Architecture in the tropics is best based on a simple principle: keep the sun and the rain out and let the breeze in. Simple! - Simple?
The tribal peoples described as ‘American Indian’, or short Amerindian, who inhabited these latitudes long, very long before we all came, lived in houses that were built along those simple principles. Their ajoupas, made of forest materials, provided shade and shelter and were yet airy.

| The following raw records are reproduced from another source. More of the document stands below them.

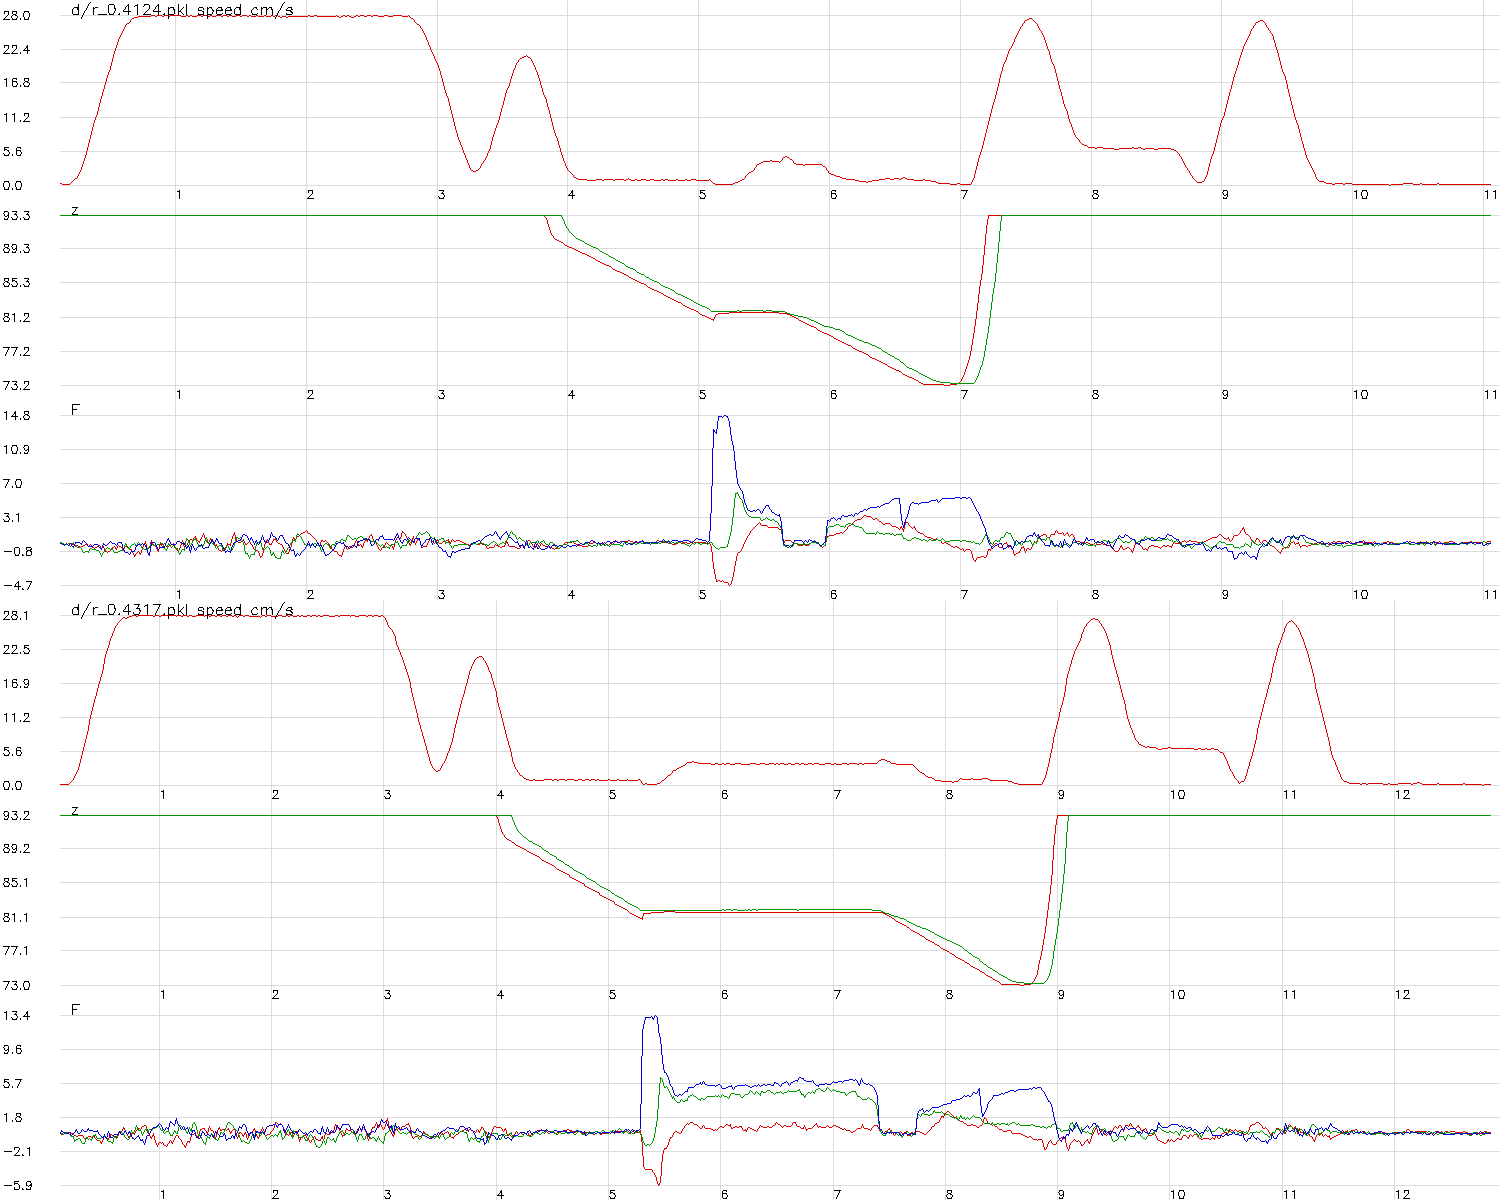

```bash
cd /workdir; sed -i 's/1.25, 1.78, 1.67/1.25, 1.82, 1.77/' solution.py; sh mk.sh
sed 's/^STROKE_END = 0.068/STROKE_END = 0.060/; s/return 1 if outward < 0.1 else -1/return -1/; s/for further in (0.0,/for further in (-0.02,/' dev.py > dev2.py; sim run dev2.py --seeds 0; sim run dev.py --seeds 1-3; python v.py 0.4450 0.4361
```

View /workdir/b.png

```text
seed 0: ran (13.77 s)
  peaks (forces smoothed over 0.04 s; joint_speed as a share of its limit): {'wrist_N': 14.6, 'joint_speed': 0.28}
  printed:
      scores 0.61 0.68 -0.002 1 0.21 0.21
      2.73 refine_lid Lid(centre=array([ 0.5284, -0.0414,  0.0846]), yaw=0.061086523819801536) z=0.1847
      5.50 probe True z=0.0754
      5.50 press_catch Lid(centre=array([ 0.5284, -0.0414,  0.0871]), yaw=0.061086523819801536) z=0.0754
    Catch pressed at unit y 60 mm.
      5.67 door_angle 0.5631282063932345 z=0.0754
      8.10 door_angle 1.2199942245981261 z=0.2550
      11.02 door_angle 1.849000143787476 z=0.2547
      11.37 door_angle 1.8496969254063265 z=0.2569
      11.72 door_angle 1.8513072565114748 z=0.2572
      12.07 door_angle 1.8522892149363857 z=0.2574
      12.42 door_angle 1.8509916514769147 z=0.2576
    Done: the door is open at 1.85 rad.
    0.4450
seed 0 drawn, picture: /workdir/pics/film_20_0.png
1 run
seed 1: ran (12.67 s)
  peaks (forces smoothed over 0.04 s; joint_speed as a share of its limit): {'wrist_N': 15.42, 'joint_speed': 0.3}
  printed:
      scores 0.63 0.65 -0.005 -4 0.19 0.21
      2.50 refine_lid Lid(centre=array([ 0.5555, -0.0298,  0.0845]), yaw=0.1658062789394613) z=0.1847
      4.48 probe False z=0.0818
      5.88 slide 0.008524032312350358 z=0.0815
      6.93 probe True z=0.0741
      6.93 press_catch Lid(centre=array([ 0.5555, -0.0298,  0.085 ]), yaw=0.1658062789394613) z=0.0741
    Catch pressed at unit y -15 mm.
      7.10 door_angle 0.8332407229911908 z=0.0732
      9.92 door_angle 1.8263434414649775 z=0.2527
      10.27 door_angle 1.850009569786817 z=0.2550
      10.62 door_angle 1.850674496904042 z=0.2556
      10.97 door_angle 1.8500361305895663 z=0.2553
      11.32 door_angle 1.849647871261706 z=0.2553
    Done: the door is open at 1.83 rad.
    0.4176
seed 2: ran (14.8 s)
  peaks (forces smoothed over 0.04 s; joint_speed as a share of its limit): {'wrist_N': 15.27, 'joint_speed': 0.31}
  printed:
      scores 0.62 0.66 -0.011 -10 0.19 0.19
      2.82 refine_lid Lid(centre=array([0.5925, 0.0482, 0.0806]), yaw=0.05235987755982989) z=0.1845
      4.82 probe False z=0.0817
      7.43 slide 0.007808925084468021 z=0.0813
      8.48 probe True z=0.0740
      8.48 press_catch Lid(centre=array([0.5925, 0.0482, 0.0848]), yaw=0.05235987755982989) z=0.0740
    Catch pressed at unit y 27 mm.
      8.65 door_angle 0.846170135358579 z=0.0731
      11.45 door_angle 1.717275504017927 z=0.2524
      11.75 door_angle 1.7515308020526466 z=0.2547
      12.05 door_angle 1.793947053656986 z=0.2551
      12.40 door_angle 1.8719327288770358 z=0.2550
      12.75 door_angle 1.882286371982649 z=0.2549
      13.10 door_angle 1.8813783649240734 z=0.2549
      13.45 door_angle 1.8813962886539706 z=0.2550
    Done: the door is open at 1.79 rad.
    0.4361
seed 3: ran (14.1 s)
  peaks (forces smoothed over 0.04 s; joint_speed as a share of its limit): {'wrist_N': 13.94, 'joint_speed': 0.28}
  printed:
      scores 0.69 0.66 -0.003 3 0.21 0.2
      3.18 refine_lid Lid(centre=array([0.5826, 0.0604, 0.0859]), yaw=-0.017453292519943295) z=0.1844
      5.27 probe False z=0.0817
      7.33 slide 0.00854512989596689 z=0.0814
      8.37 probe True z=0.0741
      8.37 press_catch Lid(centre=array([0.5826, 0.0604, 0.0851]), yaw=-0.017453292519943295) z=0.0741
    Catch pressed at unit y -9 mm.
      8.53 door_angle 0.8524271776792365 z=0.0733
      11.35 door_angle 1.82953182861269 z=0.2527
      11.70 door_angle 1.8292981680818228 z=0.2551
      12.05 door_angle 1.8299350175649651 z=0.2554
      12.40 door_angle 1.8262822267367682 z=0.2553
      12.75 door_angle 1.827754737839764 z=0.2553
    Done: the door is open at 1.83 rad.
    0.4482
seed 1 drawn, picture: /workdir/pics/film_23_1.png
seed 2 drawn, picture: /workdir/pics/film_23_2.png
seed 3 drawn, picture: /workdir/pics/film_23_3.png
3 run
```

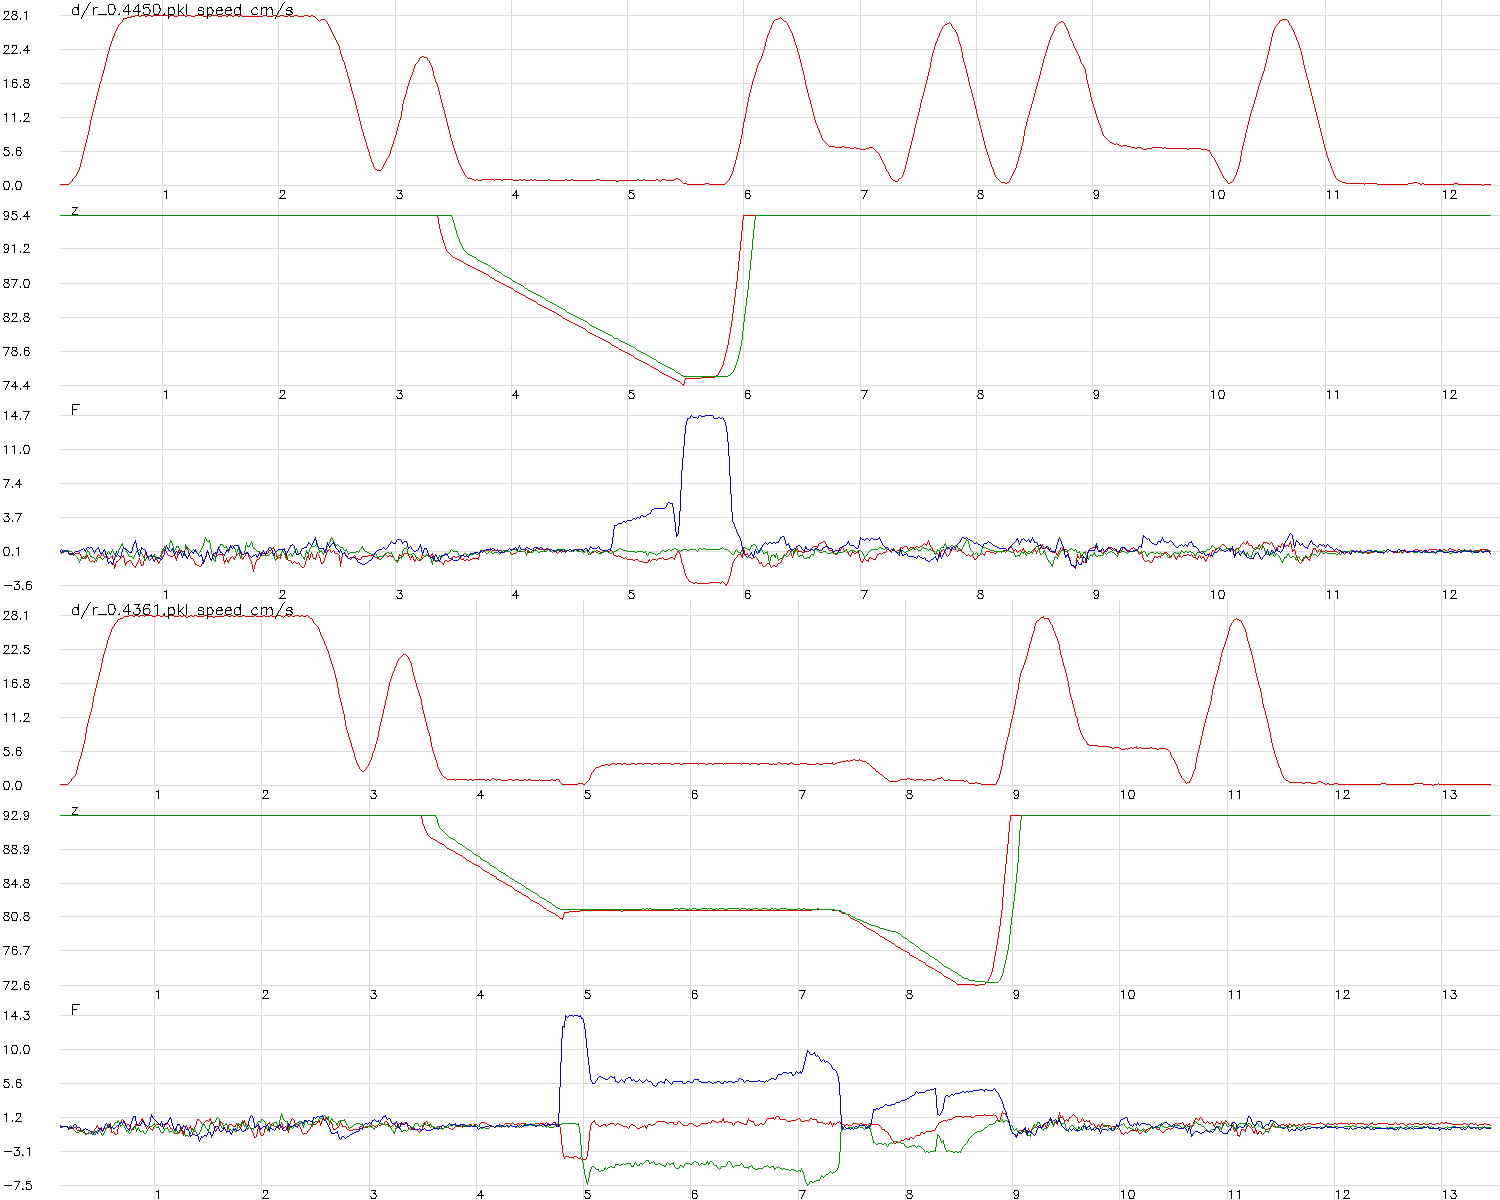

They were built differently by the various tribes, sometimes rectangular, sometimes round, sometimes with tapia walls (a mixture of mud and straw), sometimes with woven materials, they might have housed single families or several families or even the entire tribe.
The ‘primitive’ ajoupa was so well adapted to its surroundings, and so comfortable and practical for its occupants, it became the prototype of Trinidad architecture, observed John Newel Lewis, British by passport and Trinidadian by heart, who spent many years of his life researching principles of Caribbean architecture.
“We find the Amerindian ajoupa style carried through, clothed in various ways as the population had mind to do, with no imperial boot kicking it around or destroying it, or putting colonial palaces in its place,” writes Newel Lewis in his book ‘Ajoupa’.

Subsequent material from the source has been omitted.